Proses yang dapat dilakukan dalam mengokohkan kekuatan lokal tersebut melalui pendidikan kritis. Pendidikan masyarakat yang selama ini sudah terbangun melalui pesantren, kyai, ajengan, dan tokoh-tokoh lokal ternyata memiliki daya ampuh untuk mengimbangi kekuatan luar. Oleh sebab itu, perlu dibangun terus kekuatan-kekuatan lokal tersebut dengan pendidikan yang membebaskan meskipun tetap membuka diri dengan kemajuan tetapi tidak terpengaruh dengan arus budaya kapitalis yang secara laten memiliki agenda menjajah dan menindas.

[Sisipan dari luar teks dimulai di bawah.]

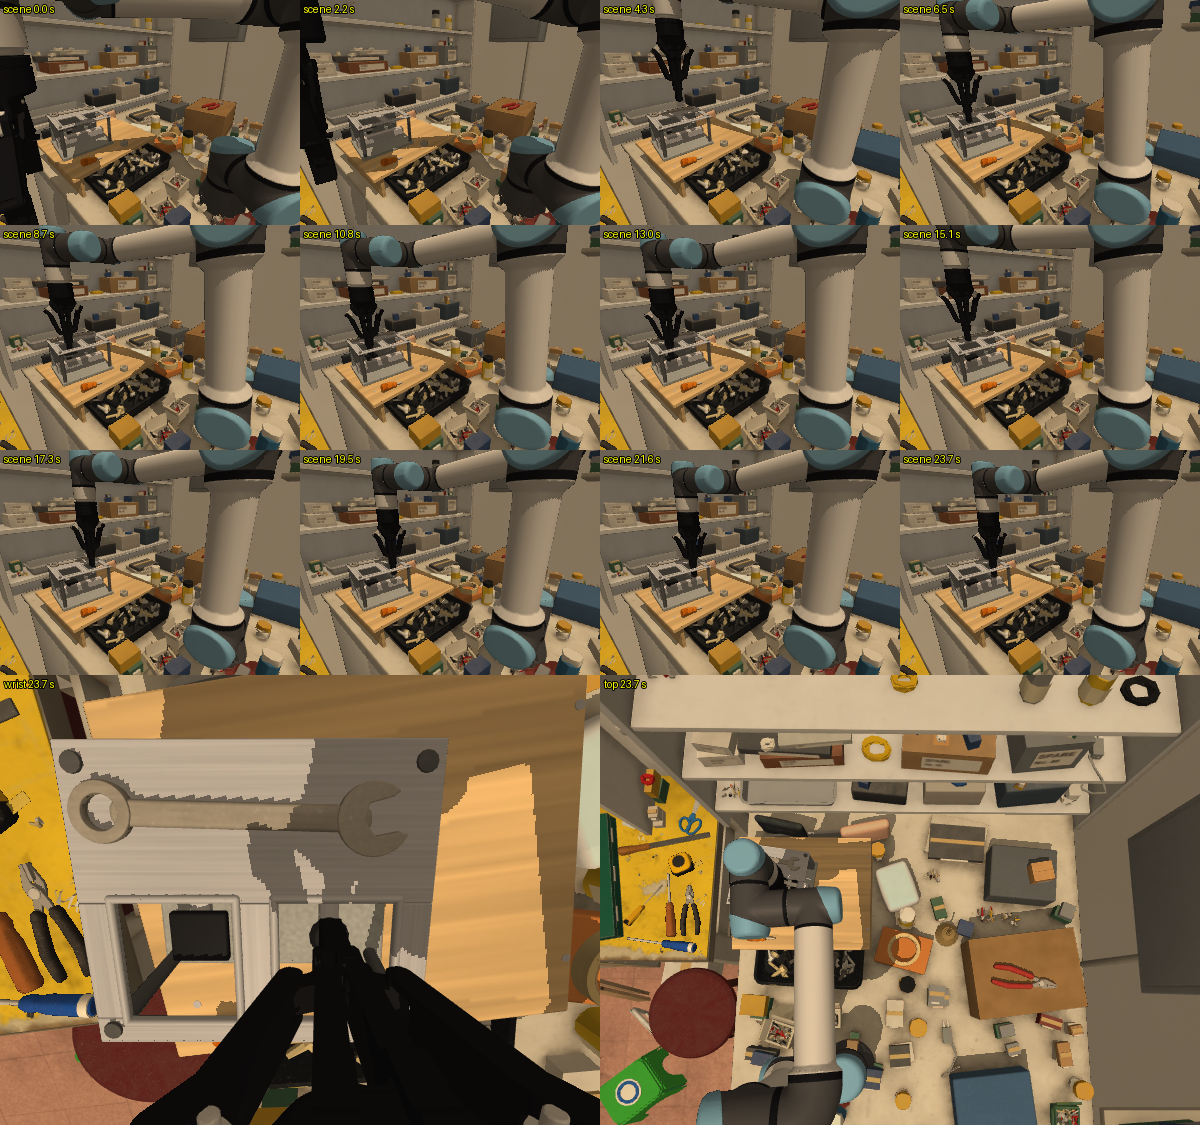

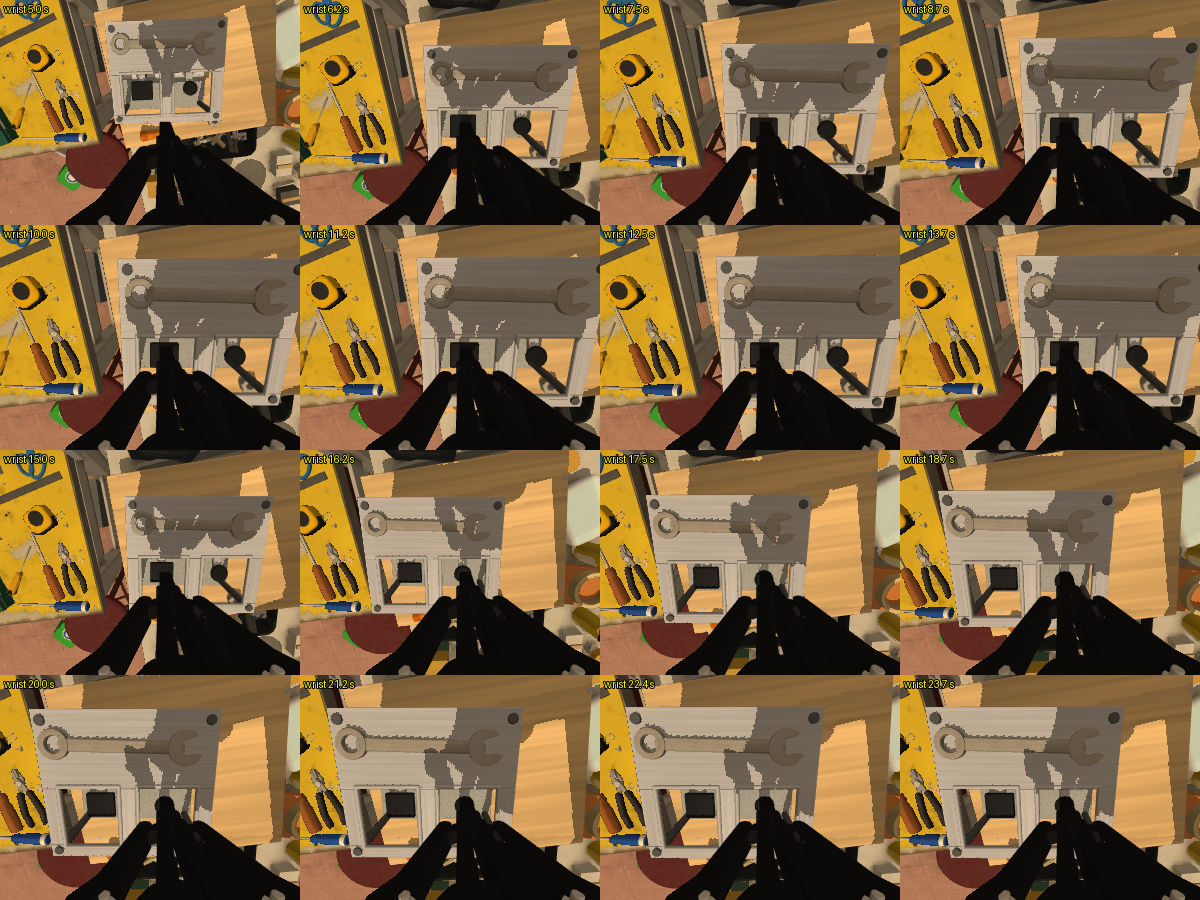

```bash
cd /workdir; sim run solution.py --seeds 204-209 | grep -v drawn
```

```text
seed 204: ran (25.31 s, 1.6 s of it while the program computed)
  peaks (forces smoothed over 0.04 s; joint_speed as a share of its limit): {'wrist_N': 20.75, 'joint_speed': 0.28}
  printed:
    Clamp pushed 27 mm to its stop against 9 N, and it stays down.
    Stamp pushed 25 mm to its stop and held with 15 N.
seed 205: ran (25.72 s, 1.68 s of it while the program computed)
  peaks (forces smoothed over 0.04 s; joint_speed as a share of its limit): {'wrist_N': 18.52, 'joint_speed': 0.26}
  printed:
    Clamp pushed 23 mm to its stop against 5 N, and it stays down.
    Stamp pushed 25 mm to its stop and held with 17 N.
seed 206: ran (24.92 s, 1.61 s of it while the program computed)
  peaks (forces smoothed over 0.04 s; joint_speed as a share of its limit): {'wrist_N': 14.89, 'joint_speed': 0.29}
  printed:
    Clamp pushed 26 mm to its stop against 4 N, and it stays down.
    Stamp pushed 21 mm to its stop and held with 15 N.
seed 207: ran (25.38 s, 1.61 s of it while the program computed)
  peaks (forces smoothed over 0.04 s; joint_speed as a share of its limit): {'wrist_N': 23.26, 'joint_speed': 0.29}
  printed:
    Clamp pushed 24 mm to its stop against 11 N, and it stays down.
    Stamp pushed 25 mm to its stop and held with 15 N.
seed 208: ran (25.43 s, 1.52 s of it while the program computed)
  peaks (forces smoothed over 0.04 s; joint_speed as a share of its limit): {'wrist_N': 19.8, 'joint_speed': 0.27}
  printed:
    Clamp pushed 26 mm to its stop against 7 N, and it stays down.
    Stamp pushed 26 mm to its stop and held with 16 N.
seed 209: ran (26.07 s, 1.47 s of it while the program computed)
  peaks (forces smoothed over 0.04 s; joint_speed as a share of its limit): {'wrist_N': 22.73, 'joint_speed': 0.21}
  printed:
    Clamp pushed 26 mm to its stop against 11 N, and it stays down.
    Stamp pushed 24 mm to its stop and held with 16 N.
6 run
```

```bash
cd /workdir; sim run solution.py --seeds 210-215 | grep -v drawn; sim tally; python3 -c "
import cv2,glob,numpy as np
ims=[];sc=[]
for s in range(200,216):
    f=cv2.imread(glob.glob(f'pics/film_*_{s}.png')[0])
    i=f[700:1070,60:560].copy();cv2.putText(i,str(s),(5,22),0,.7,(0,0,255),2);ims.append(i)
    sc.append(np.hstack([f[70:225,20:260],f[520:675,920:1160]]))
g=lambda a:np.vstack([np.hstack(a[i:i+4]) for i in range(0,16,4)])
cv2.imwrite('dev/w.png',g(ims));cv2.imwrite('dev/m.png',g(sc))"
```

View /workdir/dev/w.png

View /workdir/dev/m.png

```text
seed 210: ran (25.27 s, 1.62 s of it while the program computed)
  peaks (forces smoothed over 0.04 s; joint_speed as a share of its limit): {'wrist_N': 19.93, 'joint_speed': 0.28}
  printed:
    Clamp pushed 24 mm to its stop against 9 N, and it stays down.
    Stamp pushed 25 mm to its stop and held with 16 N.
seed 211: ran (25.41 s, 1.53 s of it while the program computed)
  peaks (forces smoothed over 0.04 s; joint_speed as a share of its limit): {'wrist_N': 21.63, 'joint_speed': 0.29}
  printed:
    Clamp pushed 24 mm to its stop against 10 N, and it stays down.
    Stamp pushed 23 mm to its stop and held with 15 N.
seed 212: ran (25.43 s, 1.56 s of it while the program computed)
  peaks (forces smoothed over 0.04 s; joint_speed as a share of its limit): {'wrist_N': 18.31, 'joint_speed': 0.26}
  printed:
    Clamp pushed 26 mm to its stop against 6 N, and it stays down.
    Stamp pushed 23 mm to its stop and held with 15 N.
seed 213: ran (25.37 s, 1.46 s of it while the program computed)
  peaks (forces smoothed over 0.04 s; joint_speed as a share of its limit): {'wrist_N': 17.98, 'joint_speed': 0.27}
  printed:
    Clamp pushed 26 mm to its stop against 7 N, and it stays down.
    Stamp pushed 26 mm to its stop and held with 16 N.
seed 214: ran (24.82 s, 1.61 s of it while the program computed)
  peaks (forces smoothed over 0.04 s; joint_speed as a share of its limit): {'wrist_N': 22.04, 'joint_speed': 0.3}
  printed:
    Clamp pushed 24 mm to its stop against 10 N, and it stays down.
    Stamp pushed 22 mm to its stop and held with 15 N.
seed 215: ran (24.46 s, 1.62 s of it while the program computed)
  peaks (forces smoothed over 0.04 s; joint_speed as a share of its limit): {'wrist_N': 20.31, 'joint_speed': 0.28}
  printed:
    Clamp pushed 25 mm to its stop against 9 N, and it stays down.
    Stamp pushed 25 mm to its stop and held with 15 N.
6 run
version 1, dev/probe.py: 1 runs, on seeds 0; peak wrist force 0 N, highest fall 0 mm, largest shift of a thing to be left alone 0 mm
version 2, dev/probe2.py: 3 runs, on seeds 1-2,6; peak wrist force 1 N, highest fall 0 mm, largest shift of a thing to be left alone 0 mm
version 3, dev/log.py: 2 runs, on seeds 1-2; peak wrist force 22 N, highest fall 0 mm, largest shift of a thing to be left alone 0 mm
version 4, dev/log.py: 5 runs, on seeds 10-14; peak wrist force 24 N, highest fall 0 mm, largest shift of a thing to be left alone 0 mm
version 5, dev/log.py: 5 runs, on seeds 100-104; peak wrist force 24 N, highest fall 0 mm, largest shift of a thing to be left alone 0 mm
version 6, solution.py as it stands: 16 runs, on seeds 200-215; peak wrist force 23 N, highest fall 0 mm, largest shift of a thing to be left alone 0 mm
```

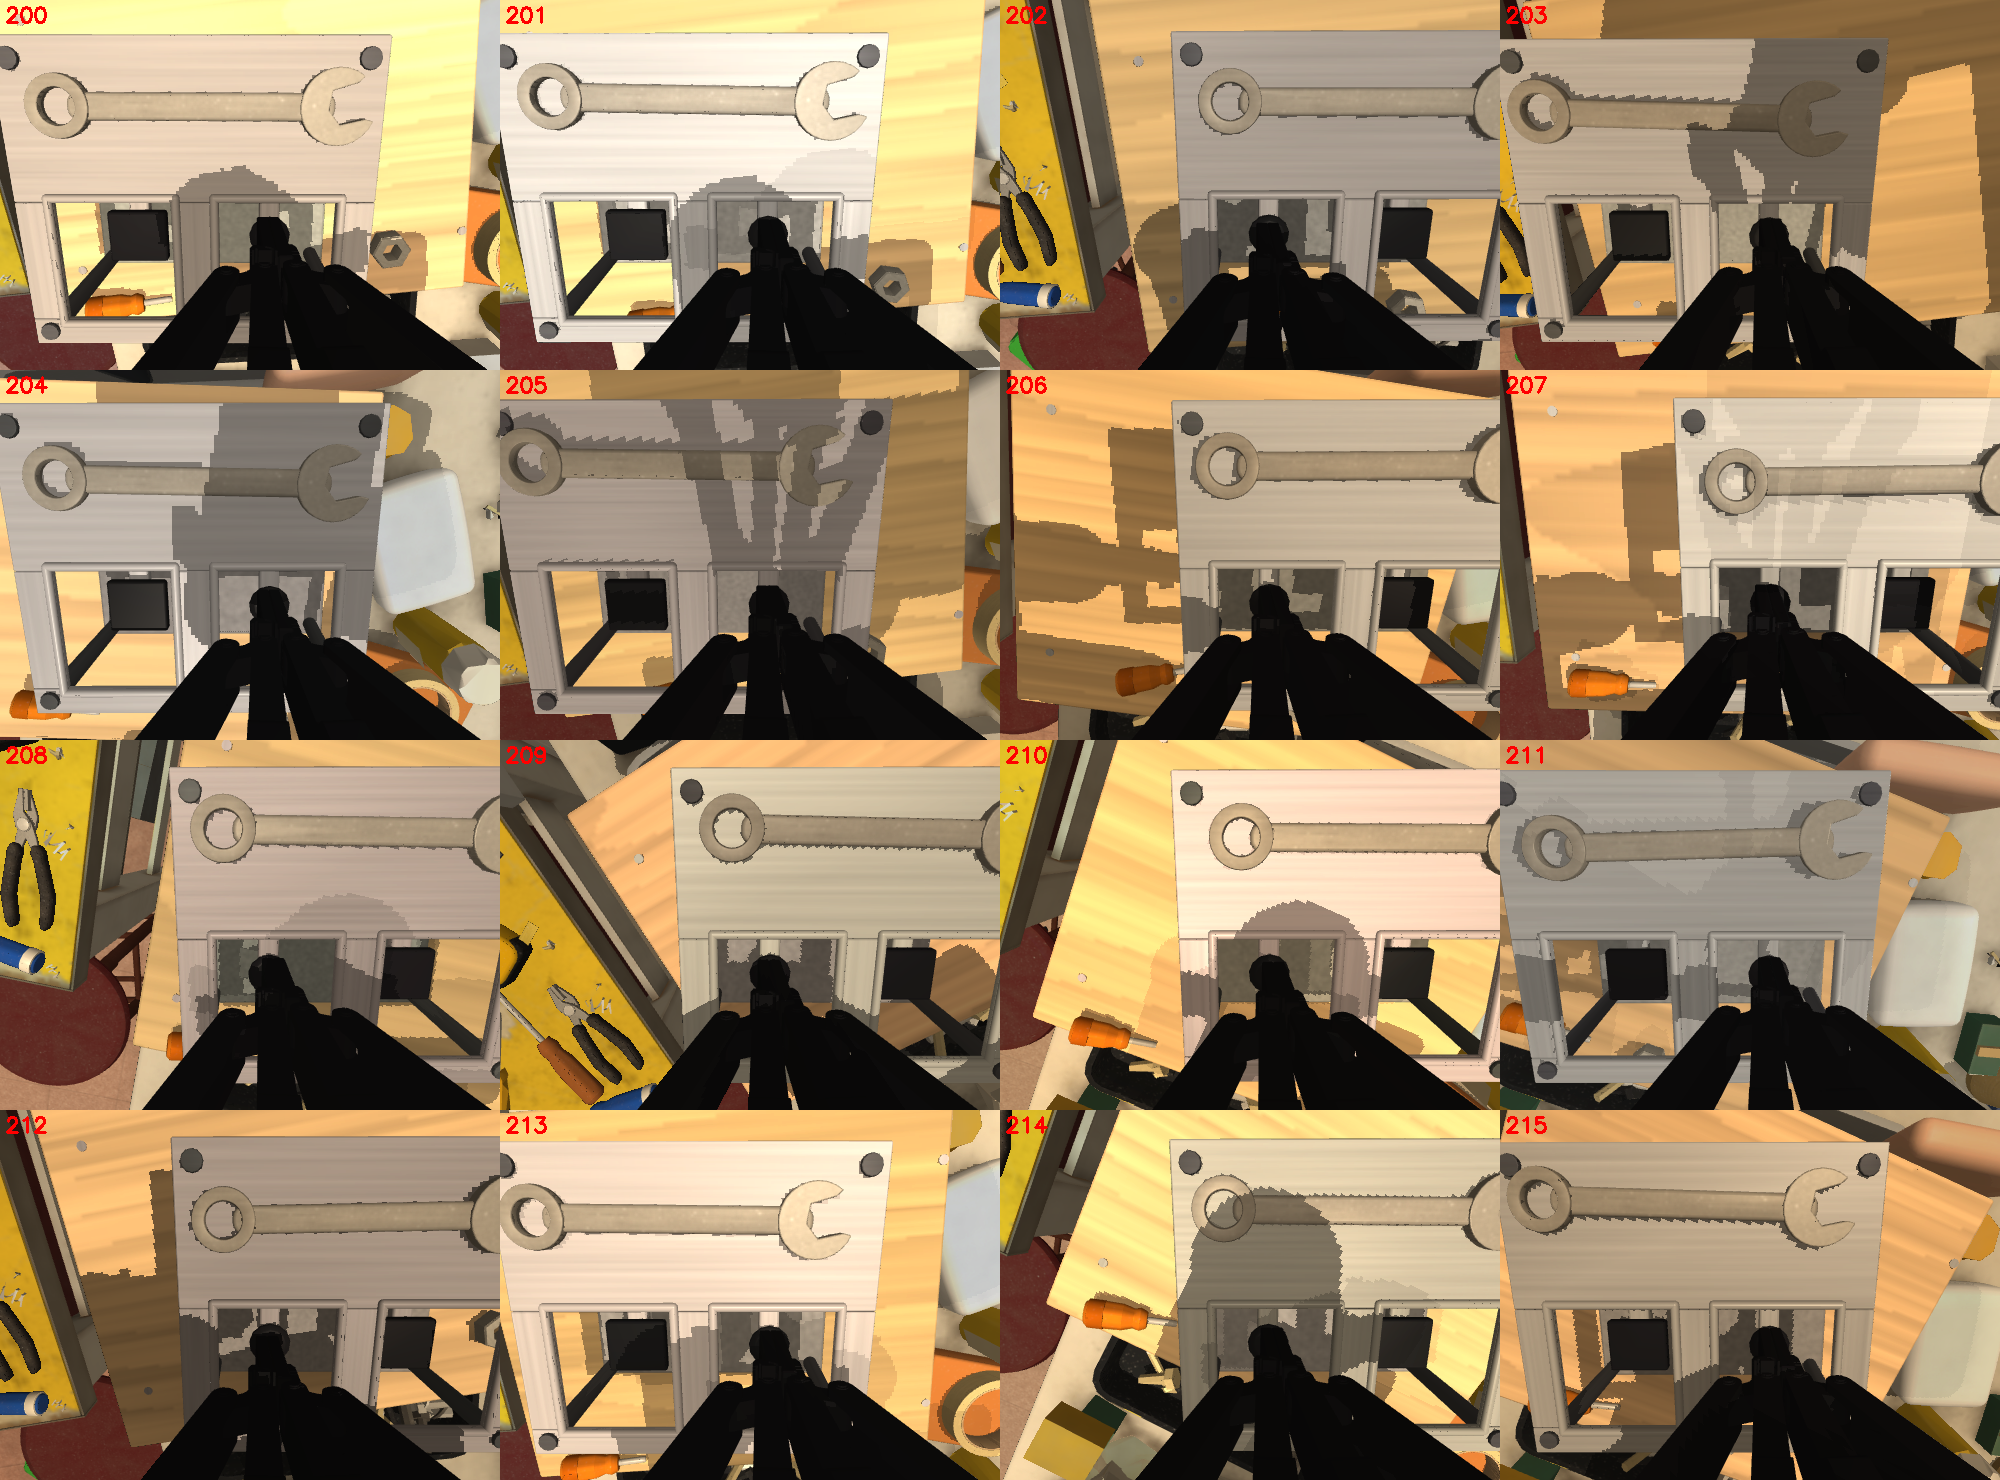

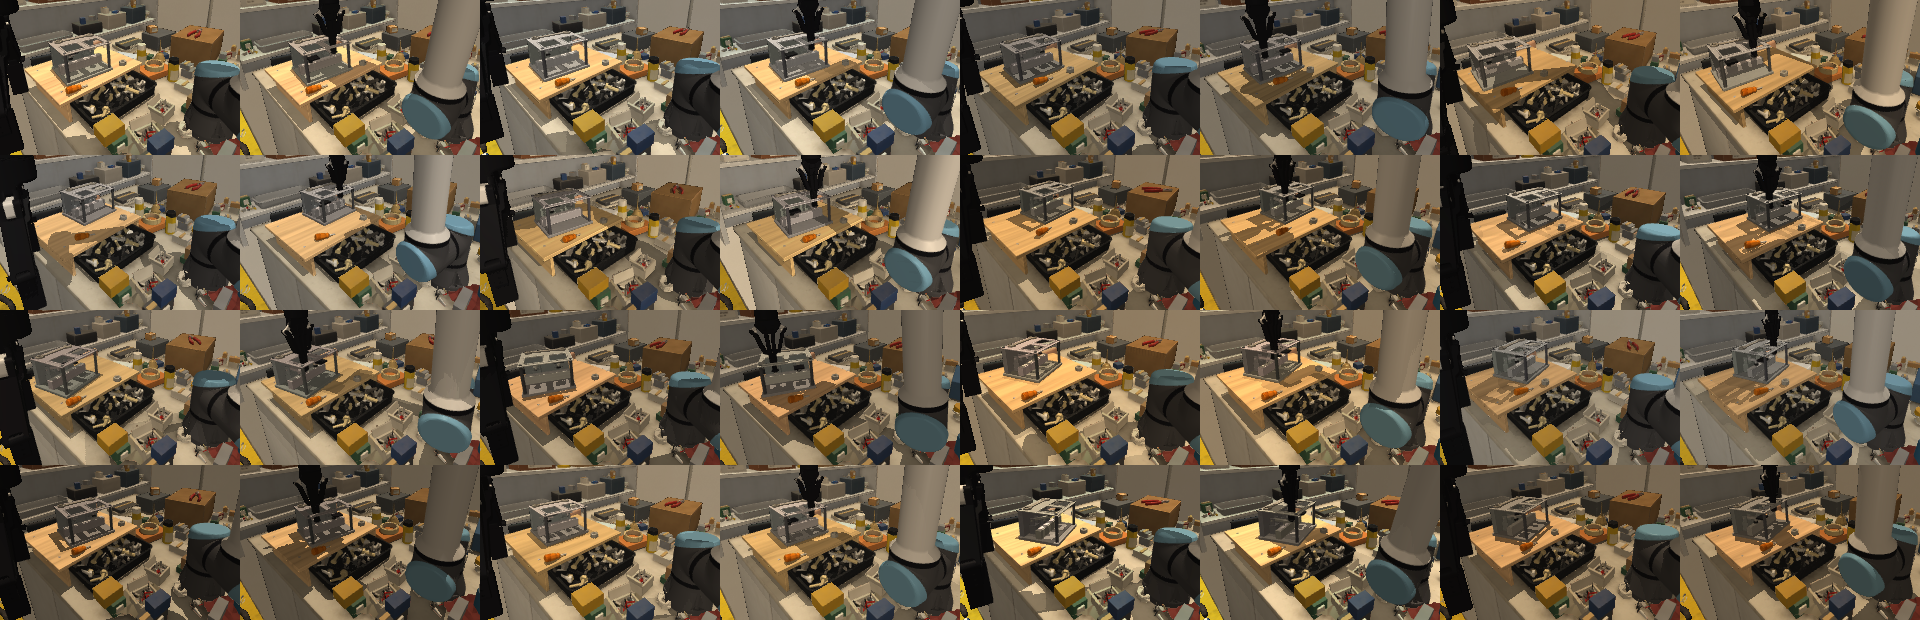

Dan menurut Irma Adelman dalam Mansour Fakih (op.cit.) bahwa revolusi bukanlah pilihan Negara-negara miskin, menurutnya untuk mencapai pemerataan ekonomi diperlukan human resource development yaitu penciptaan sumber daya manusia . Karena selam ini SDM Indonesia dirasa kurang mampu bersaing secara keseluruhan dengan Negara lain di era globalisasi ini, sehingga posisi tawar Negara Indonesia sebagai Negara berkembang sangat minim. Oleh karena itu pendidikan dan mutu atau kualitas masyarakat Indonesia perlu ditunjang menjadi lebih baik lagi agar mampu bersaing dan berdiri sejajar dengan Negara lain dan bukan hanya menjadi Negara konsumen saja (Negara yang dengan angka konsumsinnya tinggi).